O Torrinheiras conhecia todos os caseiros e todos os lavradores que por qualquer razão compravam ou vendiam gado bovino. Tratava todos pelo nome próprio e por tu. Tendo tomado nota do ponto em que ia a discussão, dirigiu-se para o Senhor Malvino e disse-lhe:
- Ò Malvino, afinal de contas estás para aí a botar conversa mas parece que ainda não fizeste qualquer oferta. Quanto é que dás pelas vacas ao homem? Olha que elas estão prenhes de três meses, trabalham bem e estão aí bem luzidias, pelo que, quanto a comer, parece que também não terão má boca. Não te esqueças de que, nisto de gado para criar, a boca é o elemento mais importante. Quer-se gado que coma de tudo e coma bem.
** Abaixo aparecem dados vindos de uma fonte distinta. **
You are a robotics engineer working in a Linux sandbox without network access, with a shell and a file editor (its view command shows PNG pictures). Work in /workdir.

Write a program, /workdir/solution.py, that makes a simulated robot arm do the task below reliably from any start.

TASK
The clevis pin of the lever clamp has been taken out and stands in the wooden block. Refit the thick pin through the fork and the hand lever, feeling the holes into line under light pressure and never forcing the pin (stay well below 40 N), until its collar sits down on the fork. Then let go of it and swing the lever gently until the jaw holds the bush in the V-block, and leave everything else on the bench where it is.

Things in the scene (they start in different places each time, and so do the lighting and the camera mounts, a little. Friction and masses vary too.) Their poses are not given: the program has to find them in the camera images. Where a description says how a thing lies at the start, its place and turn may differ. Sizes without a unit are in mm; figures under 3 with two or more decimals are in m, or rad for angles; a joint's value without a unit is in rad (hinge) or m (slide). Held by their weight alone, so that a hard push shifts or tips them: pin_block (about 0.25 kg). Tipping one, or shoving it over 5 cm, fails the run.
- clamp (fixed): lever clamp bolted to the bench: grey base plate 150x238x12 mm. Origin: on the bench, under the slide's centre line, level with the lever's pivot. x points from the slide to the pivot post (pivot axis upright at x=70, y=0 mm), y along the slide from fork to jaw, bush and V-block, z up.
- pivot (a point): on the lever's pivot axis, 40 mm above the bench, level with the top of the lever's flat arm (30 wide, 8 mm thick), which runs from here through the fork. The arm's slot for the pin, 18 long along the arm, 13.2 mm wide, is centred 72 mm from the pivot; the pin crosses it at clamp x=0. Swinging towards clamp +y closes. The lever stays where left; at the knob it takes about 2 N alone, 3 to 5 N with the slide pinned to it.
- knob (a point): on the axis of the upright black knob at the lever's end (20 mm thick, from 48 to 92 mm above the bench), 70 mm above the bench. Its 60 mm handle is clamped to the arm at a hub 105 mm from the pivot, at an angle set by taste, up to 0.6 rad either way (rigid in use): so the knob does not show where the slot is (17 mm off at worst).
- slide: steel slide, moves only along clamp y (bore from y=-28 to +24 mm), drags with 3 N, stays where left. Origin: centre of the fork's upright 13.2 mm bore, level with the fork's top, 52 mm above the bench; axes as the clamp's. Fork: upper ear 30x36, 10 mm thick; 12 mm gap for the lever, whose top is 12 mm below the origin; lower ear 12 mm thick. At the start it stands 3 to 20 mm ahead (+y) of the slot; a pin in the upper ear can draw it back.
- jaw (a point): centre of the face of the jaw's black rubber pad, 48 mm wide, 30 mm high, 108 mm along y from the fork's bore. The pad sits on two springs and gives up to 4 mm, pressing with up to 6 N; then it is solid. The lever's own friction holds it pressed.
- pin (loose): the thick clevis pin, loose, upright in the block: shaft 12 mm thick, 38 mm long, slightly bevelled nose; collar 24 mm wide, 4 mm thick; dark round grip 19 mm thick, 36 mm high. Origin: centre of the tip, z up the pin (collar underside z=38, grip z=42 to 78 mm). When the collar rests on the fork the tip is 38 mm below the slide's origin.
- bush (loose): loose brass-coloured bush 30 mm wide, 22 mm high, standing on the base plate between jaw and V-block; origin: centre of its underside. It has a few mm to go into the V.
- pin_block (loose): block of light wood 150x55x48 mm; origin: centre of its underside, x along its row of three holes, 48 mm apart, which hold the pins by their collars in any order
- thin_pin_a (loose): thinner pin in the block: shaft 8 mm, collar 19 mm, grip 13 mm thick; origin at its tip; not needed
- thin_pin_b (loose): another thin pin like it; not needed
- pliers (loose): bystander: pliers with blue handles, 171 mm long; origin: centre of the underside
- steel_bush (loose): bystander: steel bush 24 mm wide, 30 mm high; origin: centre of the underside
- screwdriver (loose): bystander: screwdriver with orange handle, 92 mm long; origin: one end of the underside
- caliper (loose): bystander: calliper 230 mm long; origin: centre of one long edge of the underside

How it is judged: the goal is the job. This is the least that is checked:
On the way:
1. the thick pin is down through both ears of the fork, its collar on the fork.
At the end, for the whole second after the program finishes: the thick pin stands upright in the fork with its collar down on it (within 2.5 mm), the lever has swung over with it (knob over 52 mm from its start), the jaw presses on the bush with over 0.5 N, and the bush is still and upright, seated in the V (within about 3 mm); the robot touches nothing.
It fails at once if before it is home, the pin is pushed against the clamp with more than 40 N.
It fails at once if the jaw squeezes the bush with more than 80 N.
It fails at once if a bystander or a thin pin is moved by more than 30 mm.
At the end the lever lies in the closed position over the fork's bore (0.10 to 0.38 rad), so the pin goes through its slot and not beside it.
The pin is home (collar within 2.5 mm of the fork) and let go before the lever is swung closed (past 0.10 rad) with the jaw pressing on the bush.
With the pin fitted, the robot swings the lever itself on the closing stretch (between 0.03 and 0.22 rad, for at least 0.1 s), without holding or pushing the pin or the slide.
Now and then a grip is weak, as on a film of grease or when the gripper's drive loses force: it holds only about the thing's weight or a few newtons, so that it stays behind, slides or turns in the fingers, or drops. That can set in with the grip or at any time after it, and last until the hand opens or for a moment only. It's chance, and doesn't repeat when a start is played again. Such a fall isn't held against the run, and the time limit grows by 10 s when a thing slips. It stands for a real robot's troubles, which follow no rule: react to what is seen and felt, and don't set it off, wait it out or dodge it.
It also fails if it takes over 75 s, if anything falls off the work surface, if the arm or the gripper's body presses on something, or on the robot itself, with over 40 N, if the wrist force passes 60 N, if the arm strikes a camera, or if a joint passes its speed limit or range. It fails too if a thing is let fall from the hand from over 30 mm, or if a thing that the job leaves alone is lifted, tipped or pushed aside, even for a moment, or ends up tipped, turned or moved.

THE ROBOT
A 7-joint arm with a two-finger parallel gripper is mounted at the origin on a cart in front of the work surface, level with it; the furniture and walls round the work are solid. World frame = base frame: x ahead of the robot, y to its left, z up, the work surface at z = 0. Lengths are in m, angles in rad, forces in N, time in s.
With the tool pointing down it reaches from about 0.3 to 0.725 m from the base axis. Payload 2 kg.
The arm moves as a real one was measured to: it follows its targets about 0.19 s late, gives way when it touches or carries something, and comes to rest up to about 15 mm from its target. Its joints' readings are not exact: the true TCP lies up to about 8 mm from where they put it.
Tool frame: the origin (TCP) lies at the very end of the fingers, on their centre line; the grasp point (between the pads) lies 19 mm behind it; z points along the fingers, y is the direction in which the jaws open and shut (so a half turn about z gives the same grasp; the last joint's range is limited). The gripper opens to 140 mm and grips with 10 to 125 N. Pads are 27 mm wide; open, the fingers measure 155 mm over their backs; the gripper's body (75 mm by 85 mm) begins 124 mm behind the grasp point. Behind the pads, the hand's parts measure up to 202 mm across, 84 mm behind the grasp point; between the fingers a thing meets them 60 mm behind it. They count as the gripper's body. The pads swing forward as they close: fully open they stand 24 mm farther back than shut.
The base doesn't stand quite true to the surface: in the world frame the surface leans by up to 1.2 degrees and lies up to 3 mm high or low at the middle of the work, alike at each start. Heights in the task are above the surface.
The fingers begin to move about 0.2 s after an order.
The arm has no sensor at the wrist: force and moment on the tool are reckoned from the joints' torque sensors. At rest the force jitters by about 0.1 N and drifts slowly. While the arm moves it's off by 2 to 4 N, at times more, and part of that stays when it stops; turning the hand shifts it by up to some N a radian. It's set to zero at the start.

Mas, voltando à primeira forma, a propósito de forma, não te esqueças de que eu fui tropa no treze de Vila Real, quanto é que ofereces pelas vitelas, como lhes chamaste há bocado?
O Senhor Malvino chamou o Manuel Carlos um pouco ao lado e segredou-lhe ao ouvido:
- Olha meu rapaz e bom amigo, isto são na verdade duas pérolas de vacas, eu acho que com a ajuda do Torrinheiras poderemos comprá-las aí por umas sessenta e oito notas, para tanto oferecemos sessenta e seis, já que ele pede setenta, daí vem o Torrinheiras que ao seu estilo proporá que se divida a diferença ao meio.
O Manuel Carlos respondeu que sim senhor, que ele, o Senhor Malvino, saberia melhor do que ninguém a melhor maneira de realizarem o negócio.
Então o Senhor Malvino dirigiu-se ao Torrinheiras, chamava-se Domingos Torrinheiras, e disse:
- Senhor Dominguinhos, como reparou, estive a trocar impressões aqui com o meu jovem amigo, que no final de contas é o verdadeiro comprador, e estamos na disposição de oferecer sessenta e seis notas de cem por esta junta de vacas.
O Torrinheiras dirigiu-se para o Senhor Paulo e disse:
- Como acabas de ouvir, eles estão a oferecer-te sessenta e seis notas, tu pedes sete contos, eu ando aqui para fazer os meus negócios, mas comigo é mais à base de vitelos para os marchantes. Neste caso quero é ajudar, parece-me que o valor mais justo será partir-se a diferença ao meio. Não são sete contos, nem são seis contos e seiscentos. São sessenta e oito notas.